For one reason or another, there is an large delay applying the jQuery CSS before and after the transition on large slideshows. For example, the slideshow in the link below is around 9900 pixels wide (container width, most of which is hidden). The container is maneuvered to display the appropriate slide, using CSS3 transition and transform properties. The delay occurs applying the CSS between lines 75 - 82 in the paste below. In particular, applying the 'transition' CSS causes the problem. Add the 'transition' CSS to the stylesheet (rather than applying it with JS), and delay disappears. This isn't really a solution however, because we only want to use CSS3 transitions on specific properties, that can vary (using 'all' in the stylesheet would transition some CSS that we don't want to animate, but change regularly).
Animation function:
http://pastebin.com/9wumQvrP
Slideshow Demo:
http://www.matthewruddy.com/demo/?p=2431
The real problem is with iOS, in which the slideshow (and even the browser sometimes) becomes completely un-usable. I can't pinpoint any errors, and have really exhausted my knowledge of debugging JS. I'm sure it is related to this section of the function after playing around a bit, and disabling CSS3 support within the plugin altogether removes the problem completely.
I'm completely stuck, and really appreciate any help anyone can give.
--- Edit ---
I've tried applying the CSS with native Javascript rather than jQuery's .css function. Same results, no better performance. Also worth noting that this isn't happening at all in Firefox, and seems to only be a problem with Webkit browsers.
Anyone with a solution, would happy to make a donation towards a few beers! I really cannot figure this out!
--- Second Edit ---
Ok, so been debugging and I can see that the slowdown is caused by the browser repaint cycle that is taking a very long time. Is there a better way to handle this that the way it is already doing? Positioning the element absolutely is a known way to reduce repaints, but that isn't really working because the slideshow is responsive. Absolutely positioning the slide images or the slides themselves causes it to collapse.
--- Third Edit ---
A day later, and I've made some progress. Adding 'transition: all 0s ease' to the elements stylesheet CSS has gotten rid of the repaint caused by adding the inline CSS transition property via the custom animation function mentioned in the original post. This causes a significant performance gain, especially when removing the inline CSS transition property when the transition itself has finished.
Good stuff! However, now there is still a slowdown when the inline CSS translate is being removed (that was used to create the hardware accelerated transition effect itself) after the transition, and the left positioning is being applied. When the two happen together, there is a slowdown.
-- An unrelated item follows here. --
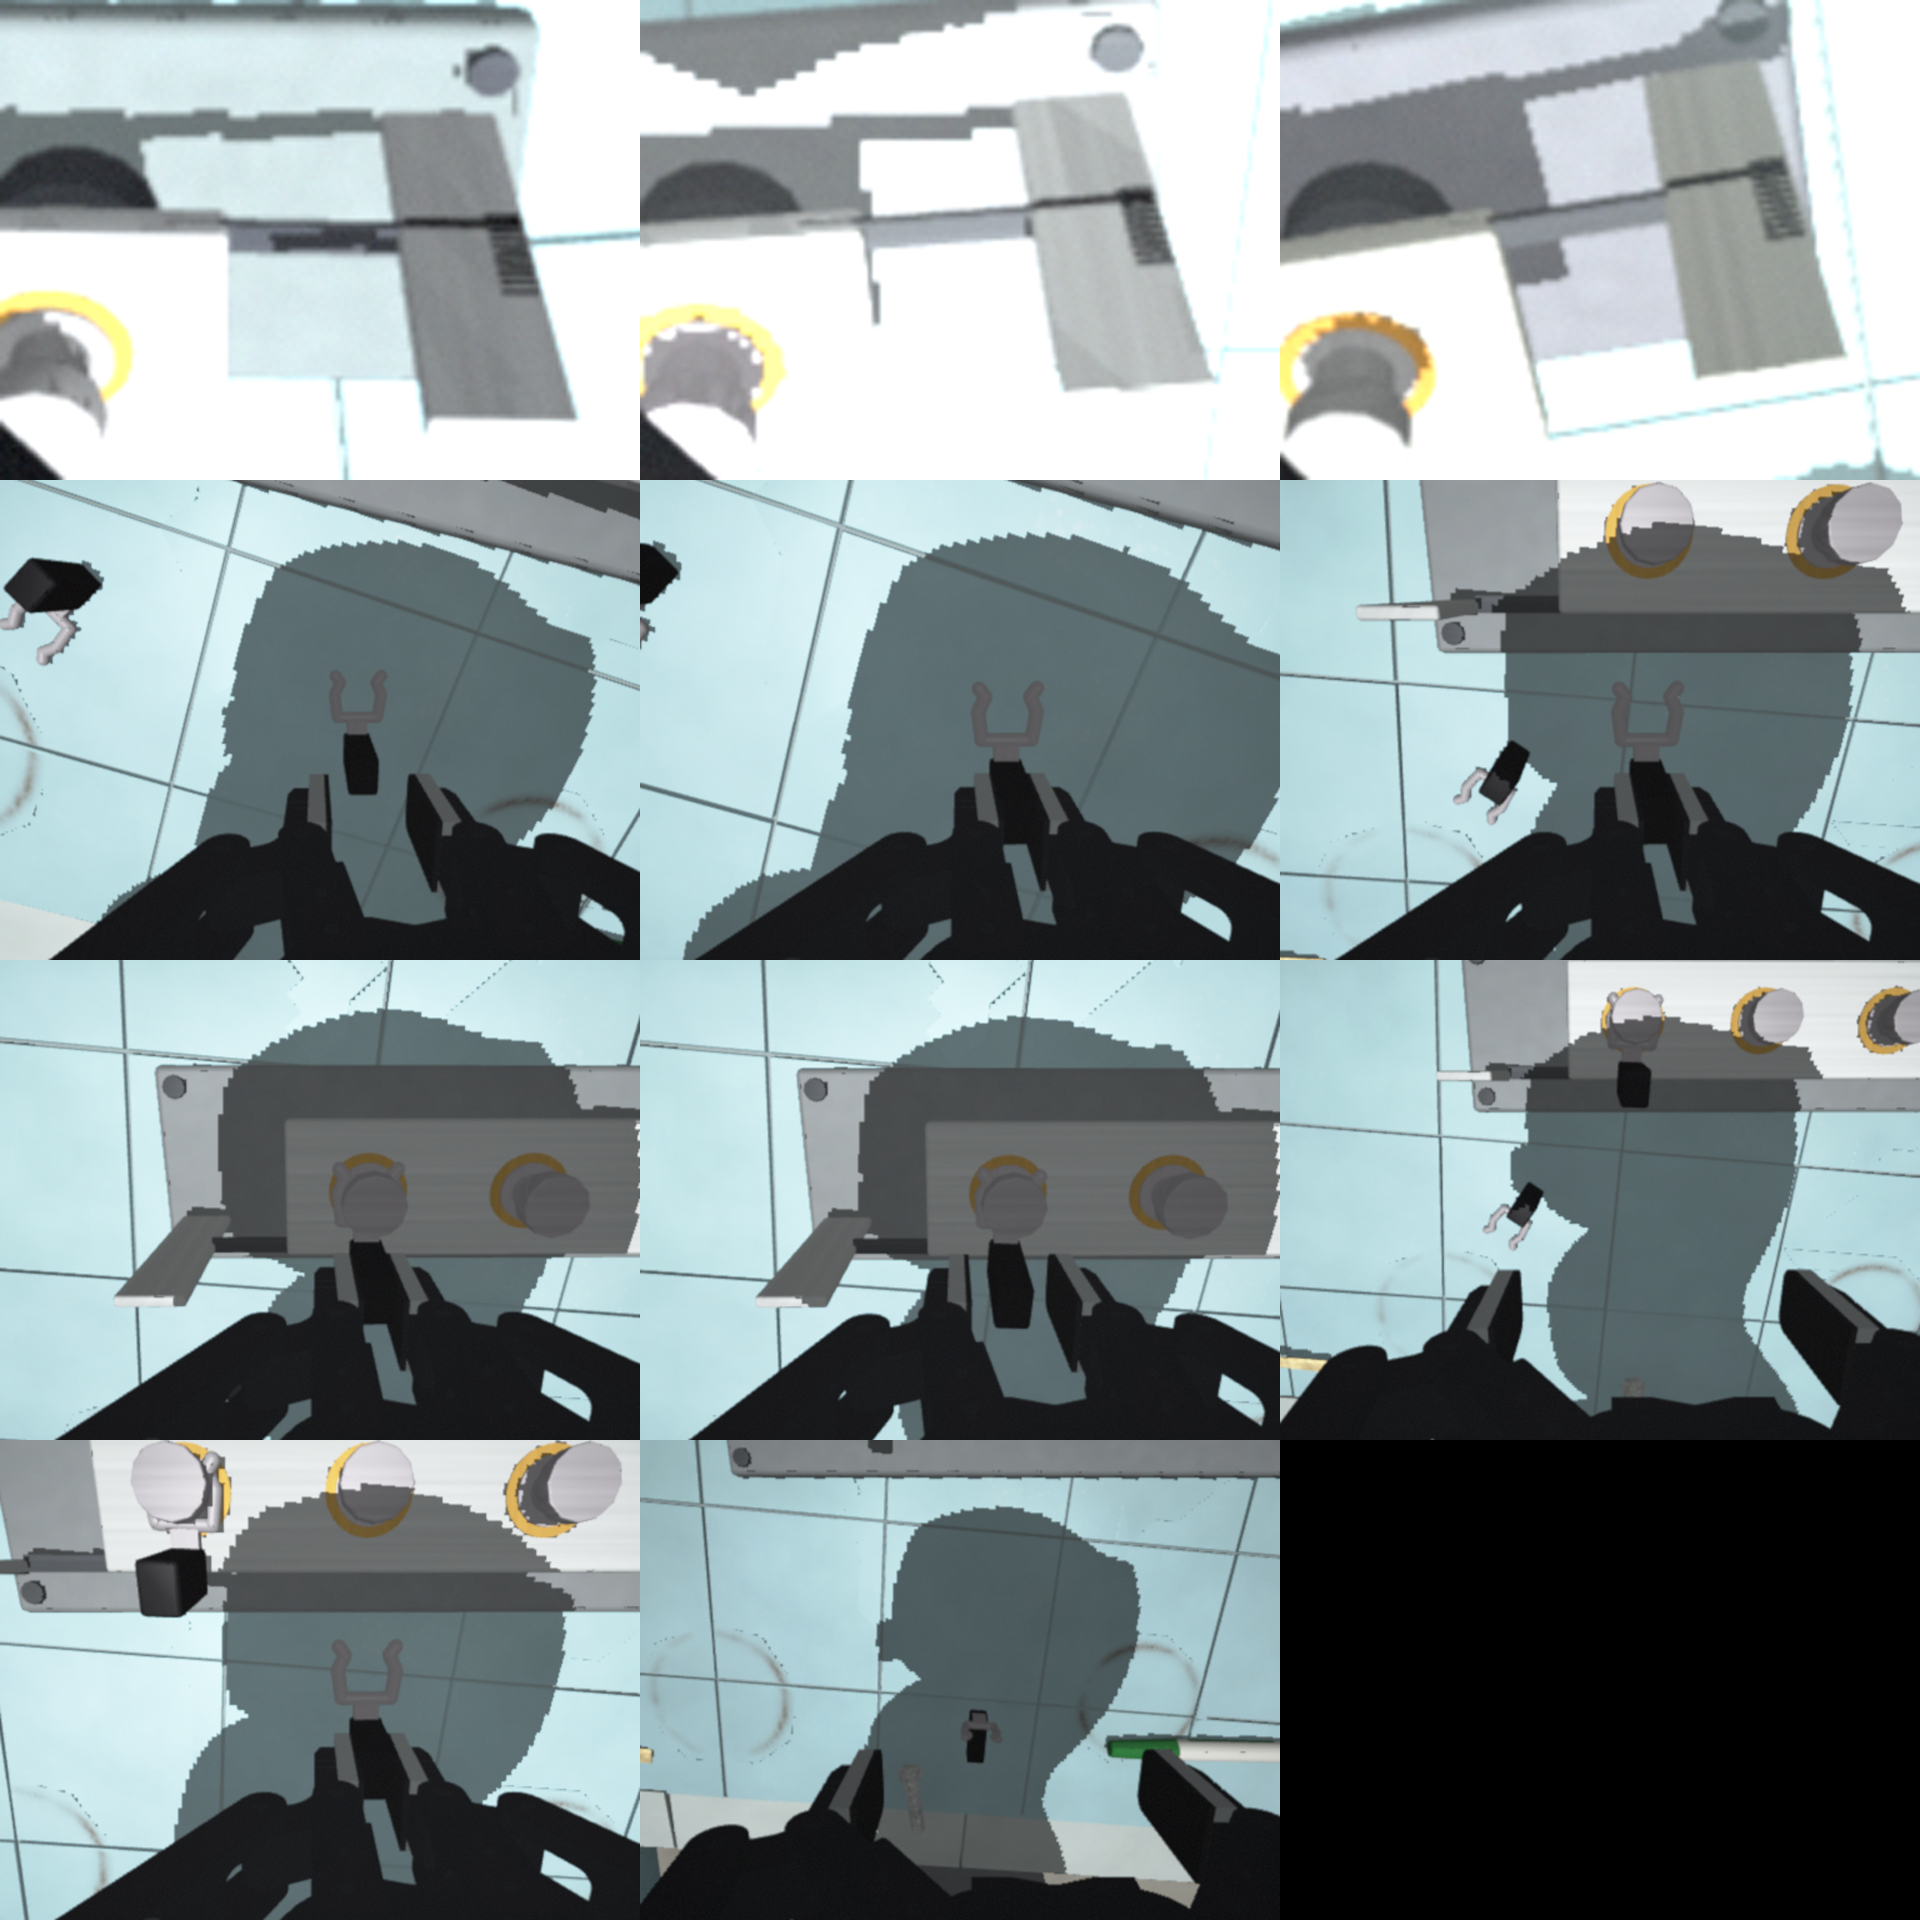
Breaking them up into two separate tasks (the translate removed, then the left position added in a setTimeout with no time specified), again gets rid of the repaints = performance gain, and looks likes problem solved. But sometimes, the CSS transition property isn't get negated fast enough, and the translate removal gets animated. No good, and don't know where to look next to work around it.
I think the problem is you're loading HUGE images :)
They are too big for the container you have them in, so you scale them down, which is even more resource intensive.
Try resizing them.
First of all congrats for your debugging!
I have been working on the exact same stuff lately and found out that ios devices don't support a large number of images positionned in the same page. It causes crashes and the only solution I found was removing elements instead of just hiding them. The downside is that removing and appending elements causes lags so you have to do it cleverly, when your transitions are done. I thought the best way to go was keep 3 or 5 images in the DOM and replacing the rest with thumbnails of the images, resized to fit the original. When transitions are done, I'd just put the large images back into place...
Hope this helps you a bit on the ios problem at least...
After spending some time analysing your code TimeLine with Chrome Dev Tools, I believe there's some optimization you could do.
As far as I can tell, every single one of your 16 images gets fully repainted every time an animation is requested. This seems quite obvious to me, as there are 16 images in your example, and the Chrome Dev Tools reports 16 long "Paint" executions every time in hit "Next".
In my humble opinion, you should figure out a solution that considers only translating two images: the one you want to hide and the one you want to show. So, consider please, not moving the rest of the images and, instead, leaving them all side-by-side to the shown image.
One more thing, using scaled down images is probably making the paint cycles quite longer. Avoid them whenever you can.
Well, think I've managed to figure it out! Just so you know, original post links don't reflect the changes as I've done them on my localhost environment.
Absolutely positioning the slides container has fixed the problem that was occurring with repaint speeds after the transition had taken place (whilst applying CSS properties). Obviously taking them out of the DOM has done the trick, allowing painting to take place much more efficiently.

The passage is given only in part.